Korea could obtain Pfizer's vaccine by first half of 2021, KDCA official says
Published: 10 Nov. 2020, 19:13
Updated: 10 Nov. 2020, 19:35
Korea is aiming to obtain Pfizer’s new coronavirus vaccine within the first half of 2021, Seoul’s health authorities announced Tuesday, after the U.S. pharmaceutical company revealed highly promising early clinical trial results.
Kwon Joon-wook, deputy director of the Korea Disease Control and Prevention Agency (KDCA), said he expected Pfizer's vaccine to obtain approval by the U.S. Food and Drug Administration (FDA) by December, which could allow various countries around the world to start inoculations within this year.
On Monday, Pfizer and its German partner BioNTech reported preliminary results showing their vaccine candidate was 90 percent effective compared to placebo doses, far exceeding expectations.
"Today is a great day for science and humanity," said Albert Bourla, Pfizer's chairman. "We are reaching this critical milestone in our vaccine development program at a time when the world needs it most, with infection rates setting new records, hospitals nearing overcapacity and economies struggling to reopen."
Pfizer said it expects to manufacture up to 1.3 billion doses of the vaccine by 2021. In addition to a contract to deliver 100 million doses of the vaccine to the U.S. government within the year, the two drug makers already have supply agreements with the European Union, Britain, Canada and Japan.
The Korean government is also believed to be in talks with Pfizer to receive the vaccine, with the target being to obtain 30 million vaccines — enough to inoculate around 60 percent of the population, believed to be sufficient to create herd immunity in the country.
According to Kwon, the public likely wouldn't have access to the vaccines until the second quarter of next year, given the time needed to obtain the vaccines through international organizations, observe side effects of the drugs in other countries, set up a cold chain temperature-controlled supply system and devise an immunization strategy designed along with domestic experts.
Korea is a member of the Covax Facility, an initiative led by the World Health Organization (WHO) designed to equitably manufacture and distribute Covid-19 vaccines around the world. The country is also “in the final throes of efforts to gain early access to a Covid-19 vaccine through bilateral negotiations with several global pharmaceutical companies,” Kwon said.
Lim In-taek, head of the health industry policy division at the Ministry of Health and Welfare, also said last month large foreign pharmaceutical companies like Pfizer, Novavax, Moderna and Johnson & Johnson have already expressed willingness to supply Covid-19 vaccines to Korea.
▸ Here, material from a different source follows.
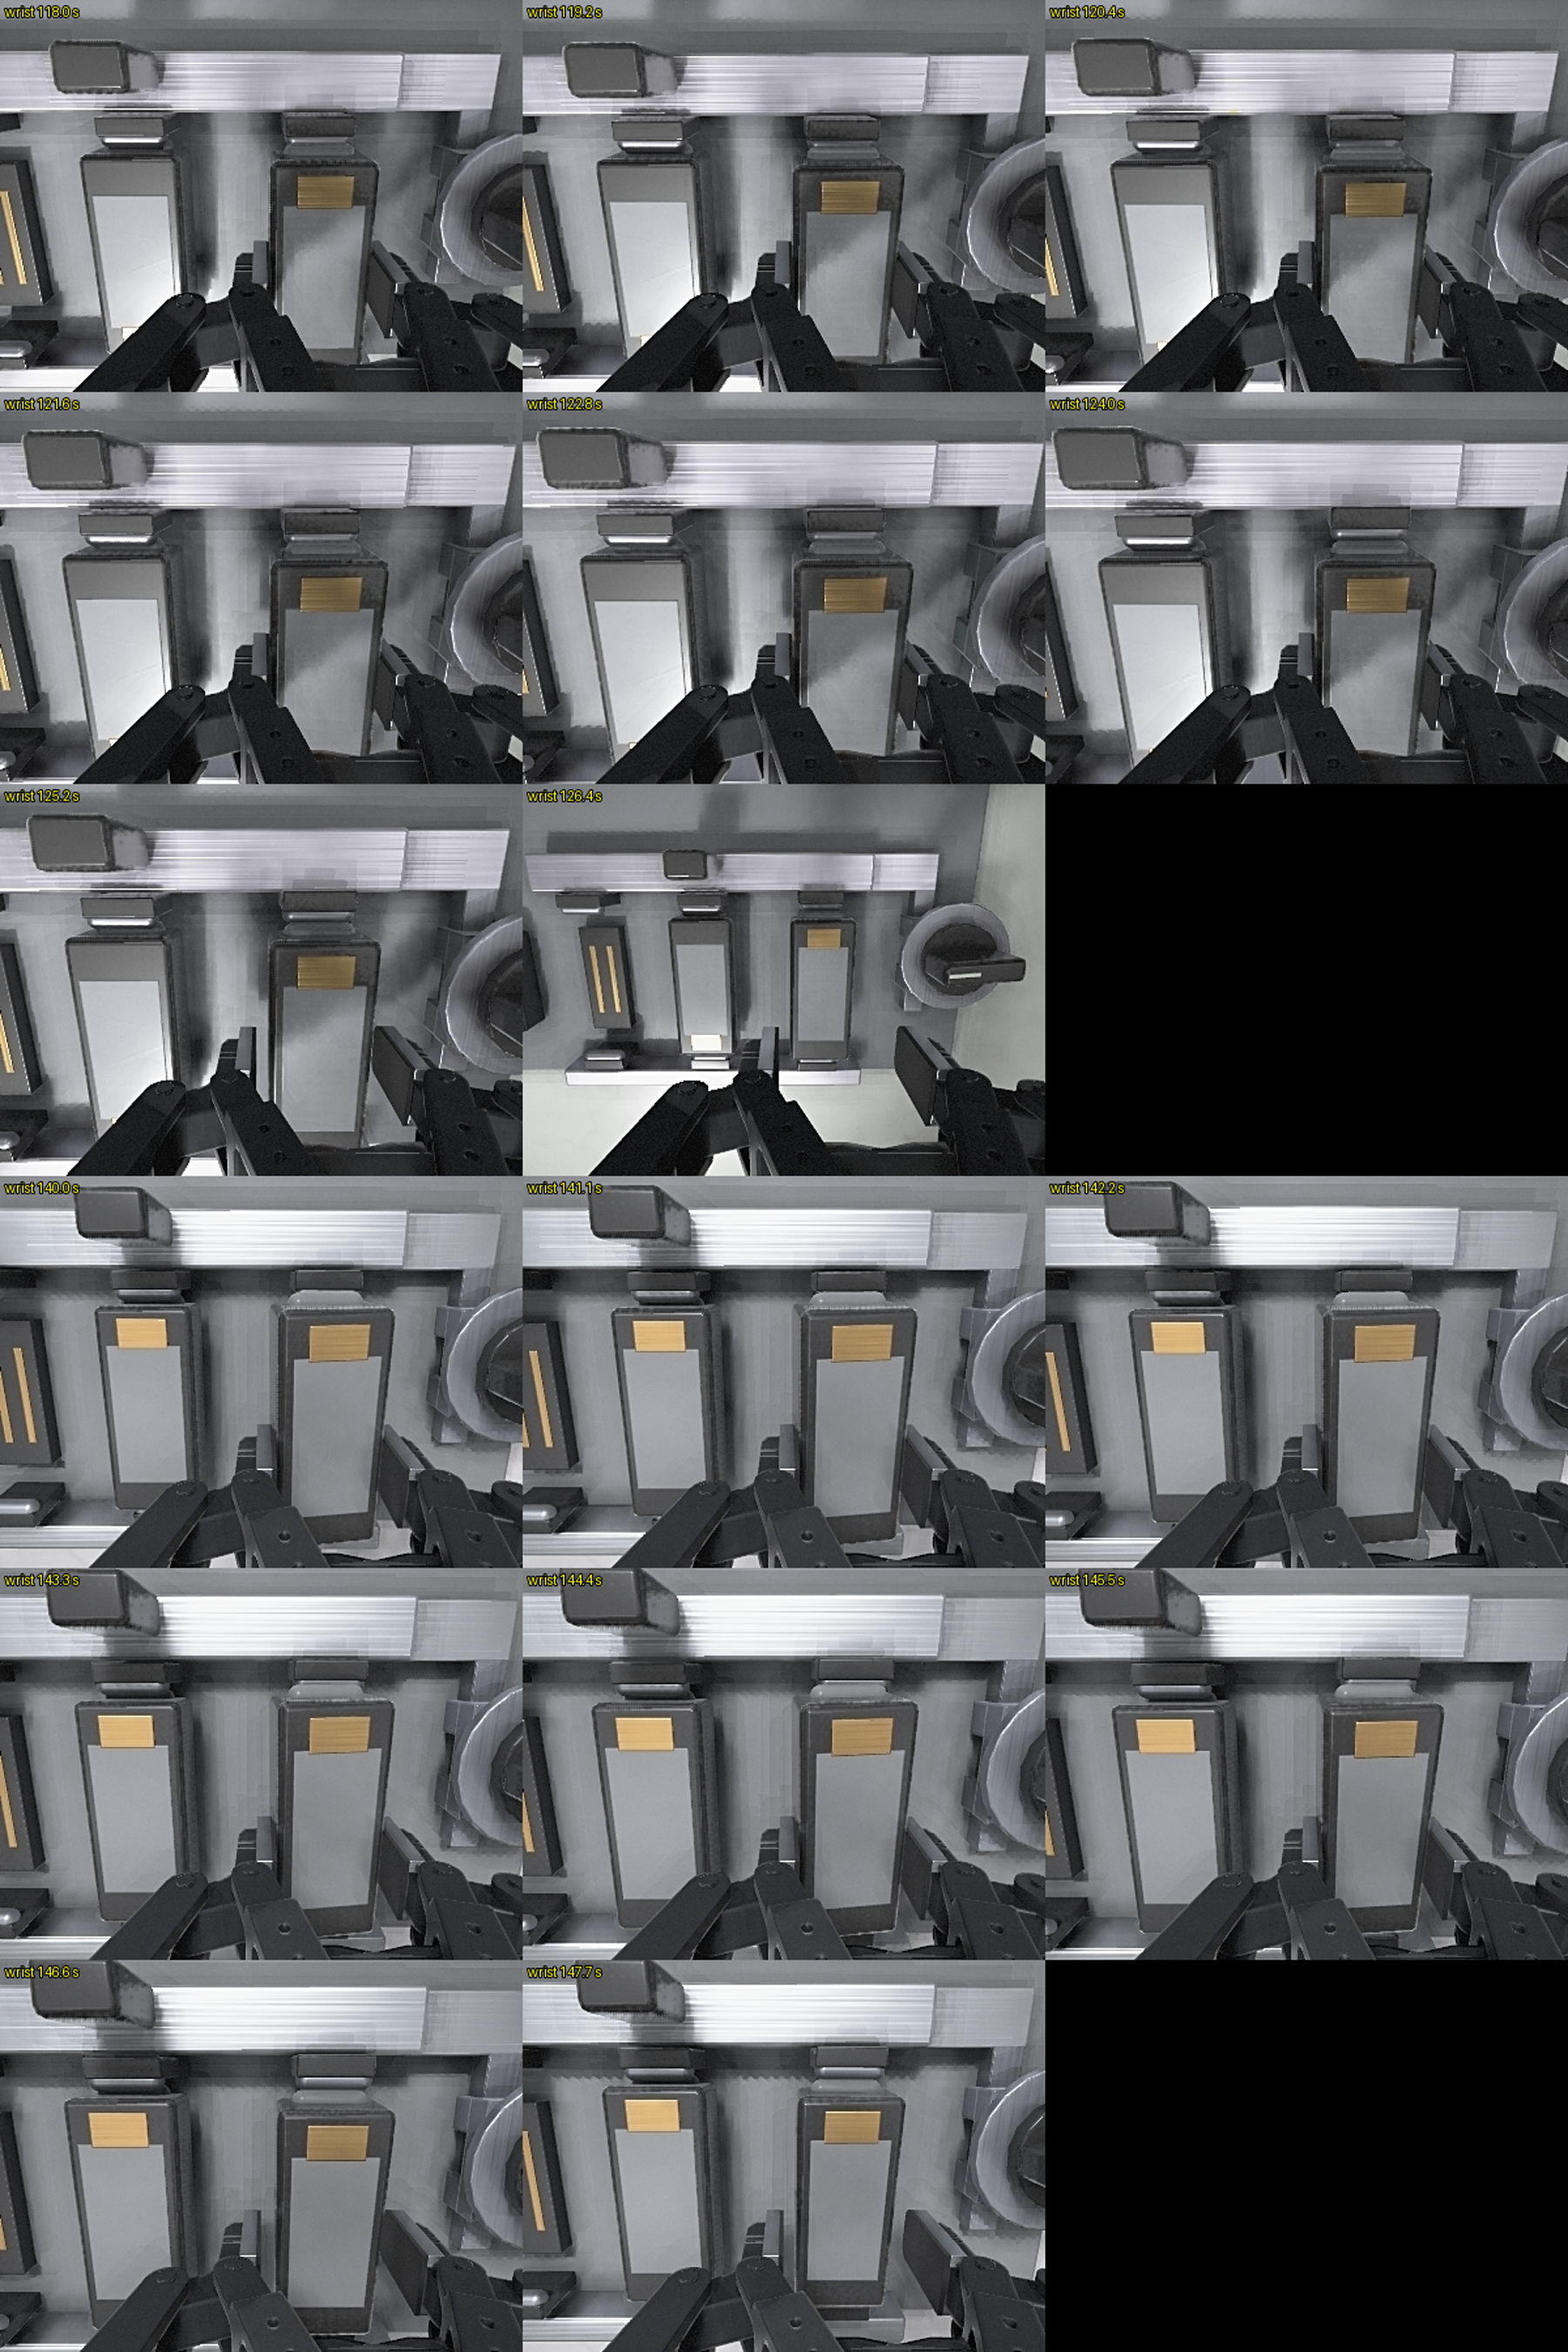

Local biotech company SK Bioscience has also signed deals with Novavax and Britain’s AstraZeneca to produce some of the vaccine candidate materials domestically, Lim added.
The potential for a vaccine to end the global pandemic arrives amid concerns of growing infections and the arrival of winter, as people increasingly gather in poorly ventilated indoor facilities to escape the cold.
On Tuesday Korea reported 100 new coronavirus cases from the night before, with 71 of them occurring domestically, according to the KDCA. Five more deaths were also reported, putting the total death toll at 485.
With daily infections remaining in the triple digits for days, health authorities warned they could elevate the country’s social distancing level nationwide from Level 1 to Level 1.5 depending on the situation over the next two or three weeks.
Level 1.5 is the second in the government’s new five-tier social distancing scheme, and would require that all indoor facilities in the country limit the number of people inside to one person per every 4 square meters (43 square feet).